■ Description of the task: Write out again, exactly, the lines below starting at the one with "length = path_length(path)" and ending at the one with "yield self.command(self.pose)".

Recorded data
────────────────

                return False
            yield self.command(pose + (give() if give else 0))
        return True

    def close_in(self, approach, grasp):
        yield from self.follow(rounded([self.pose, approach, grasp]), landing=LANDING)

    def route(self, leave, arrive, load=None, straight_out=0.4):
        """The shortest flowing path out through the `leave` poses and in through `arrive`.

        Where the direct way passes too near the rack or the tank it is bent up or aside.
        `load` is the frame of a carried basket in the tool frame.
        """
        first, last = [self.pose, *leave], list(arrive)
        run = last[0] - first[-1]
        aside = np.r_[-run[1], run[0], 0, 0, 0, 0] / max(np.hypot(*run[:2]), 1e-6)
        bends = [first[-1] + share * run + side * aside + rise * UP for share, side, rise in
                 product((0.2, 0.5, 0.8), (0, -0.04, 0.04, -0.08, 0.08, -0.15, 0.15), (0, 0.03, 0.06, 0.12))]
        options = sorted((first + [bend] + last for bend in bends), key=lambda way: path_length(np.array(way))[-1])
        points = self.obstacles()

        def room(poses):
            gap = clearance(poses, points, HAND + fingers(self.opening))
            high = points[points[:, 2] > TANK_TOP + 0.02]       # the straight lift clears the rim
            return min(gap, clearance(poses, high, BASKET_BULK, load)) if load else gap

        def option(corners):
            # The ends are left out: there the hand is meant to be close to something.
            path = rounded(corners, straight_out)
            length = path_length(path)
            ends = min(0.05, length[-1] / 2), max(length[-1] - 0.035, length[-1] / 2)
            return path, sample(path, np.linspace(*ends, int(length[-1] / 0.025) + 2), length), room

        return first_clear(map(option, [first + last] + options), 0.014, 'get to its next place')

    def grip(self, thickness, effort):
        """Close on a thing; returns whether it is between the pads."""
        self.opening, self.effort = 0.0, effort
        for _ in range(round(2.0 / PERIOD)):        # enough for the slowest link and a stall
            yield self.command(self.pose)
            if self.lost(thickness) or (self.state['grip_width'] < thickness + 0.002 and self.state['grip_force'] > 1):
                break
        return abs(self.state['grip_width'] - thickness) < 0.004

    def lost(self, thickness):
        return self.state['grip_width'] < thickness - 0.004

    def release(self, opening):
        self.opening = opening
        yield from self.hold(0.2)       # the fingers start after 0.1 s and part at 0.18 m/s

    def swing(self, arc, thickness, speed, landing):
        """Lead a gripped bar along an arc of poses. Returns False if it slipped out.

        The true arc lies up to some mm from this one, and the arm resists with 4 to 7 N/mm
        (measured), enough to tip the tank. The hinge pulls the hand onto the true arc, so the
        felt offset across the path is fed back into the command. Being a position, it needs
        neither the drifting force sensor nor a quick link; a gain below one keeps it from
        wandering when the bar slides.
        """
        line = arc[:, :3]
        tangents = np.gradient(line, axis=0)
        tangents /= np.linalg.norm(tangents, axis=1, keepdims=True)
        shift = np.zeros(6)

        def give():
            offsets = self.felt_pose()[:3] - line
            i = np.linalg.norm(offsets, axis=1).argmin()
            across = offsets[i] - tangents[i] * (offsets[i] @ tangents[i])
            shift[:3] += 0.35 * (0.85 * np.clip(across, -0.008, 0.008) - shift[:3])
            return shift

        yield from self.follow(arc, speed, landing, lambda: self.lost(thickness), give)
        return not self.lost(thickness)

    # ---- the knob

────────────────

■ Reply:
            length = path_length(path)
            ends = min(0.05, length[-1] / 2), max(length[-1] - 0.035, length[-1] / 2)
            return path, sample(path, np.linspace(*ends, int(length[-1] / 0.025) + 2), length), room

        return first_clear(map(option, [first + last] + options), 0.014, 'get to its next place')

    def grip(self, thickness, effort):
        """Close on a thing; returns whether it is between the pads."""
        self.opening, self.effort = 0.0, effort
        for _ in range(round(2.0 / PERIOD)):        # enough for the slowest link and a stall
            yield self.command(self.pose)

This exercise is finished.